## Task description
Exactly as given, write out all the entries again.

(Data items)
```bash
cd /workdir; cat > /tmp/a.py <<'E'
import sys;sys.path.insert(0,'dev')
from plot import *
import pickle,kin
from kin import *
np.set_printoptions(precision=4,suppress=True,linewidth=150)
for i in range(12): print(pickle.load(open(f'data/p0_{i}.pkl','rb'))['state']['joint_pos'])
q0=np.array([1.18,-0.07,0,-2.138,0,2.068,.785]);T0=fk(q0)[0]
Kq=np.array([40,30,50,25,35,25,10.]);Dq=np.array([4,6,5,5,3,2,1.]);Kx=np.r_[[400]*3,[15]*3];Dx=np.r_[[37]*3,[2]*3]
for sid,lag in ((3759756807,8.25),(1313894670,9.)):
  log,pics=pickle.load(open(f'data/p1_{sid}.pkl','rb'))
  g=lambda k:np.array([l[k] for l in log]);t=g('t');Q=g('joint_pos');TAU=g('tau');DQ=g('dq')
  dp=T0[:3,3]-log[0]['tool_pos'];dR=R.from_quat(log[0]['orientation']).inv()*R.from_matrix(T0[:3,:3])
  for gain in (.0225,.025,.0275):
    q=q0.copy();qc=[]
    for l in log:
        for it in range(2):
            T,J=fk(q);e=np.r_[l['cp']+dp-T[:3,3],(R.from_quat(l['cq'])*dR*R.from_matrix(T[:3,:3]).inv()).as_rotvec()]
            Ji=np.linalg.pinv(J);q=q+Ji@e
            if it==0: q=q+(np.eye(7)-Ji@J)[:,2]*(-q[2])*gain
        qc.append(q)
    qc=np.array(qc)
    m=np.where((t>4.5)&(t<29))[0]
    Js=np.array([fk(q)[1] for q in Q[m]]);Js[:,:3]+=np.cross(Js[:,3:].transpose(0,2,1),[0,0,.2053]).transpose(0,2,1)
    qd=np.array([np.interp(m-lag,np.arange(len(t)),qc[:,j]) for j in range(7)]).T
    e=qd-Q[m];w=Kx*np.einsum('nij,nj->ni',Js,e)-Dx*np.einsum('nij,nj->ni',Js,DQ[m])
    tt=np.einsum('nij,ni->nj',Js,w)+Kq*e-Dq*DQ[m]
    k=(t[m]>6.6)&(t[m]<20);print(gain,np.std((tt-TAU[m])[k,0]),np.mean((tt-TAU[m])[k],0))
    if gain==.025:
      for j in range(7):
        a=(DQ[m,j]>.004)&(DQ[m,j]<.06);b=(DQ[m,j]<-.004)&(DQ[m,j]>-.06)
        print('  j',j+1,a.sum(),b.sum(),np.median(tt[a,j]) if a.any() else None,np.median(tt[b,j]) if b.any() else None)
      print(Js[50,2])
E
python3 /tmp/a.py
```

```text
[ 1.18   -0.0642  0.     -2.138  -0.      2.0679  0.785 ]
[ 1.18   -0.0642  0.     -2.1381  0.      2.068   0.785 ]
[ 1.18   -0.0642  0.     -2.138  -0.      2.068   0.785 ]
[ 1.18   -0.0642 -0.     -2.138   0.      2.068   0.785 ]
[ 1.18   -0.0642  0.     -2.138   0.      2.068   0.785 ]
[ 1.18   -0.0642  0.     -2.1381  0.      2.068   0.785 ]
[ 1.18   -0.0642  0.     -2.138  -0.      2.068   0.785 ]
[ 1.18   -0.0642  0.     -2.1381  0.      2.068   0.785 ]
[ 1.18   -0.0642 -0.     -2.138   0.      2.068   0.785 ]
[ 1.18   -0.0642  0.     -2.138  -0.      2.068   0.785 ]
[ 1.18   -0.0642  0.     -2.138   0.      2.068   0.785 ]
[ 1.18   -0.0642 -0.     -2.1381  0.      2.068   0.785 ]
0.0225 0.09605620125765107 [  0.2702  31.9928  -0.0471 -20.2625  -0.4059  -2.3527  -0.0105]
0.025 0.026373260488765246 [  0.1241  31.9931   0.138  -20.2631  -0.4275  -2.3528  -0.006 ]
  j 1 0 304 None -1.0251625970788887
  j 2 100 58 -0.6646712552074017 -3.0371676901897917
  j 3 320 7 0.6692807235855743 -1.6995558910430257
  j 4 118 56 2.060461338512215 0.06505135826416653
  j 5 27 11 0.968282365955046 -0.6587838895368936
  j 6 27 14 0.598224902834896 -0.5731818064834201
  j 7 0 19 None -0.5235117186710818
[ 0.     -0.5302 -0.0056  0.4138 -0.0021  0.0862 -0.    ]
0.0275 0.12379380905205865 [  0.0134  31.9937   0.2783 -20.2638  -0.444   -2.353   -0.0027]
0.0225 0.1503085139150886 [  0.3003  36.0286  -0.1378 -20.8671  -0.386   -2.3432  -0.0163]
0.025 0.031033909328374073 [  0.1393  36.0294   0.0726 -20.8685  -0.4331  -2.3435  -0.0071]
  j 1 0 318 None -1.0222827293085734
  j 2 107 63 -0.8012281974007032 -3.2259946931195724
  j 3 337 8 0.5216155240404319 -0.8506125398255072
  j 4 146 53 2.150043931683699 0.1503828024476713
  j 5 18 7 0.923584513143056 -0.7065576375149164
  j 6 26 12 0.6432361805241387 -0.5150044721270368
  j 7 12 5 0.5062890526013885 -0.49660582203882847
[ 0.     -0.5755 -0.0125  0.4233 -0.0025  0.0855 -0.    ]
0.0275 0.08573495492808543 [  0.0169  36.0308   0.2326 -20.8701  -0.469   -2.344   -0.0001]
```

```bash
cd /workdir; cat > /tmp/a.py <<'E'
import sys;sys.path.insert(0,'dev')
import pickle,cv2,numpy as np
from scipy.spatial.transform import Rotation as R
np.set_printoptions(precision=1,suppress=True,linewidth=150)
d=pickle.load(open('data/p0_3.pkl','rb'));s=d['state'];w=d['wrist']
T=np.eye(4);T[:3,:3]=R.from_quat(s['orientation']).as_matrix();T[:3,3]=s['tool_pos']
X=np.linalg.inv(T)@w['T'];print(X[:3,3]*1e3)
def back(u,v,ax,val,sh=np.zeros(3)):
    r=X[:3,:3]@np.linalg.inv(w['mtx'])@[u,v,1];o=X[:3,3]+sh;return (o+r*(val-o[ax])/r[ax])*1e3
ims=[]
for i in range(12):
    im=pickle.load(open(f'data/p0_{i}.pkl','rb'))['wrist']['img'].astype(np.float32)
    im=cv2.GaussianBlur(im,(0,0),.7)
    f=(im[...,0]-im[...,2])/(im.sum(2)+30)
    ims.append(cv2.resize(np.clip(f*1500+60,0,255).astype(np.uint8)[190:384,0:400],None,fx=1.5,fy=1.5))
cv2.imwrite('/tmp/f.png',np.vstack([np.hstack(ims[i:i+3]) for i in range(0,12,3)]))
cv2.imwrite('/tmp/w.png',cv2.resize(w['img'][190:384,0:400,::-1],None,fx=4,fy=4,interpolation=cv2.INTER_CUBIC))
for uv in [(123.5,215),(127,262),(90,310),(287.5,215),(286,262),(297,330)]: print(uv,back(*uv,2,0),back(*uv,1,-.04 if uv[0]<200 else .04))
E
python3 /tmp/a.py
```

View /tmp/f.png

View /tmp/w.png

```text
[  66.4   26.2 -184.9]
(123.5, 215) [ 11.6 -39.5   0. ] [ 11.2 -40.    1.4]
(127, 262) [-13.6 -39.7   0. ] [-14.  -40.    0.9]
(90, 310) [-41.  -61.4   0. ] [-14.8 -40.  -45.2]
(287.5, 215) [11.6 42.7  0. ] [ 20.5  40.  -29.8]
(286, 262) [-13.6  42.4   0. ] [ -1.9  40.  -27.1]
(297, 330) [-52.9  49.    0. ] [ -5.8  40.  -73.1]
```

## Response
```bash
cd /workdir; cat > /tmp/a.py <<'E'
import sys;sys.path.insert(0,'dev')
from plot import *
import pickle,kin
from kin import *
np.set_printoptions(precision=4,suppress=True,linewidth=150)
for i in range(12): print(pickle.load(open(f'data/p0_{i}.pkl','rb'))['state']['joint_pos'])
q0=np.array([1.18,-0.07,0,-2.138,0,2.068,.785]);T0=fk(q0)[0]
Kq=np.array([40,30,50,25,35,25,10.]);Dq=np.array([4,6,5,5,3,2,1.]);Kx=np.r_[[400]*3,[15]*3];Dx=np.r_[[37]*3,[2]*3]
for sid,lag in ((3759756807,8.25),(1313894670,9.)):
  log,pics=pickle.load(open(f'data/p1_{sid}.pkl','rb'))
  g=lambda k:np.array([l[k] for l in log]);t=g('t');Q=g('joint_pos');TAU=g('tau');DQ=g('dq')
  dp=T0[:3,3]-log[0]['tool_pos'];dR=R.from_quat(log[0]['orientation']).inv()*R.from_matrix(T0[:3,:3])
  for gain in (.0225,.025,.0275):
    q=q0.copy();qc=[]
    for l in log:
        for it in range(2):
            T,J=fk(q);e=np.r_[l['cp']+dp-T[:3,3],(R.from_quat(l['cq'])*dR*R.from_matrix(T[:3,:3]).inv()).as_rotvec()]
            Ji=np.linalg.pinv(J);q=q+Ji@e
            if it==0: q=q+(np.eye(7)-Ji@J)[:,2]*(-q[2])*gain
        qc.append(q)
    qc=np.array(qc)
    m=np.where((t>4.5)&(t<29))[0]
    Js=np.array([fk(q)[1] for q in Q[m]]);Js[:,:3]+=np.cross(Js[:,3:].transpose(0,2,1),[0,0,.2053]).transpose(0,2,1)
    qd=np.array([np.interp(m-lag,np.arange(len(t)),qc[:,j]) for j in range(7)]).T
    e=qd-Q[m];w=Kx*np.einsum('nij,nj->ni',Js,e)-Dx*np.einsum('nij,nj->ni',Js,DQ[m])
    tt=np.einsum('nij,ni->nj',Js,w)+Kq*e-Dq*DQ[m]
    k=(t[m]>6.6)&(t[m]<20);print(gain,np.std((tt-TAU[m])[k,0]),np.mean((tt-TAU[m])[k],0))
    if gain==.025:
      for j in range(7):
        a=(DQ[m,j]>.004)&(DQ[m,j]<.06);b=(DQ[m,j]<-.004)&(DQ[m,j]>-.06)
        print('  j',j+1,a.sum(),b.sum(),np.median(tt[a,j]) if a.any() else None,np.median(tt[b,j]) if b.any() else None)
      print(Js[50,2])
E
python3 /tmp/a.py
```

```text
[ 1.18   -0.0642  0.     -2.138  -0.      2.0679  0.785 ]
[ 1.18   -0.0642  0.     -2.1381  0.      2.068   0.785 ]
[ 1.18   -0.0642  0.     -2.138  -0.      2.068   0.785 ]
[ 1.18   -0.0642 -0.     -2.138   0.      2.068   0.785 ]
[ 1.18   -0.0642  0.     -2.138   0.      2.068   0.785 ]
[ 1.18   -0.0642  0.     -2.1381  0.      2.068   0.785 ]
[ 1.18   -0.0642  0.     -2.138  -0.      2.068   0.785 ]
[ 1.18   -0.0642  0.     -2.1381  0.      2.068   0.785 ]
[ 1.18   -0.0642 -0.     -2.138   0.      2.068   0.785 ]
[ 1.18   -0.0642  0.     -2.138  -0.      2.068   0.785 ]
[ 1.18   -0.0642  0.     -2.138   0.      2.068   0.785 ]
[ 1.18   -0.0642 -0.     -2.1381  0.      2.068   0.785 ]
0.0225 0.09605620125765107 [  0.2702  31.9928  -0.0471 -20.2625  -0.4059  -2.3527  -0.0105]
0.025 0.026373260488765246 [  0.1241  31.9931   0.138  -20.2631  -0.4275  -2.3528  -0.006 ]
  j 1 0 304 None -1.0251625970788887
  j 2 100 58 -0.6646712552074017 -3.0371676901897917
  j 3 320 7 0.6692807235855743 -1.6995558910430257
  j 4 118 56 2.060461338512215 0.06505135826416653
  j 5 27 11 0.968282365955046 -0.6587838895368936
  j 6 27 14 0.598224902834896 -0.5731818064834201
  j 7 0 19 None -0.5235117186710818
[ 0.     -0.5302 -0.0056  0.4138 -0.0021  0.0862 -0.    ]
0.0275 0.12379380905205865 [  0.0134  31.9937   0.2783 -20.2638  -0.444   -2.353   -0.0027]
0.0225 0.1503085139150886 [  0.3003  36.0286  -0.1378 -20.8671  -0.386   -2.3432  -0.0163]
0.025 0.031033909328374073 [  0.1393  36.0294   0.0726 -20.8685  -0.4331  -2.3435  -0.0071]
  j 1 0 318 None -1.0222827293085734
  j 2 107 63 -0.8012281974007032 -3.2259946931195724
  j 3 337 8 0.5216155240404319 -0.8506125398255072
  j 4 146 53 2.150043931683699 0.1503828024476713
  j 5 18 7 0.923584513143056 -0.7065576375149164
  j 6 26 12 0.6432361805241387 -0.5150044721270368
  j 7 12 5 0.5062890526013885 -0.49660582203882847
[ 0.     -0.5755 -0.0125  0.4233 -0.0025  0.0855 -0.    ]
0.0275 0.08573495492808543 [  0.0169  36.0308   0.2326 -20.8701  -0.469   -2.344   -0.0001]
```

```bash
cd /workdir; cat > /tmp/a.py <<'E'
import sys;sys.path.insert(0,'dev')
import pickle,cv2,numpy as np
from scipy.spatial.transform import Rotation as R
np.set_printoptions(precision=1,suppress=True,linewidth=150)
d=pickle.load(open('data/p0_3.pkl','rb'));s=d['state'];w=d['wrist']
T=np.eye(4);T[:3,:3]=R.from_quat(s['orientation']).as_matrix();T[:3,3]=s['tool_pos']
X=np.linalg.inv(T)@w['T'];print(X[:3,3]*1e3)
def back(u,v,ax,val,sh=np.zeros(3)):
    r=X[:3,:3]@np.linalg.inv(w['mtx'])@[u,v,1];o=X[:3,3]+sh;return (o+r*(val-o[ax])/r[ax])*1e3
ims=[]
for i in range(12):
    im=pickle.load(open(f'data/p0_{i}.pkl','rb'))['wrist']['img'].astype(np.float32)
    im=cv2.GaussianBlur(im,(0,0),.7)
    f=(im[...,0]-im[...,2])/(im.sum(2)+30)
    ims.append(cv2.resize(np.clip(f*1500+60,0,255).astype(np.uint8)[190:384,0:400],None,fx=1.5,fy=1.5))
cv2.imwrite('/tmp/f.png',np.vstack([np.hstack(ims[i:i+3]) for i in range(0,12,3)]))
cv2.imwrite('/tmp/w.png',cv2.resize(w['img'][190:384,0:400,::-1],None,fx=4,fy=4,interpolation=cv2.INTER_CUBIC))
for uv in [(123.5,215),(127,262),(90,310),(287.5,215),(286,262),(297,330)]: print(uv,back(*uv,2,0),back(*uv,1,-.04 if uv[0]<200 else .04))
E
python3 /tmp/a.py
```

View /tmp/f.png

View /tmp/w.png

```text
[  66.4   26.2 -184.9]
(123.5, 215) [ 11.6 -39.5   0. ] [ 11.2 -40.    1.4]
(127, 262) [-13.6 -39.7   0. ] [-14.  -40.    0.9]
(90, 310) [-41.  -61.4   0. ] [-14.8 -40.  -45.2]
(287.5, 215) [11.6 42.7  0. ] [ 20.5  40.  -29.8]
(286, 262) [-13.6  42.4   0. ] [ -1.9  40.  -27.1]
(297, 330) [-52.9  49.    0. ] [ -5.8  40.  -73.1]
```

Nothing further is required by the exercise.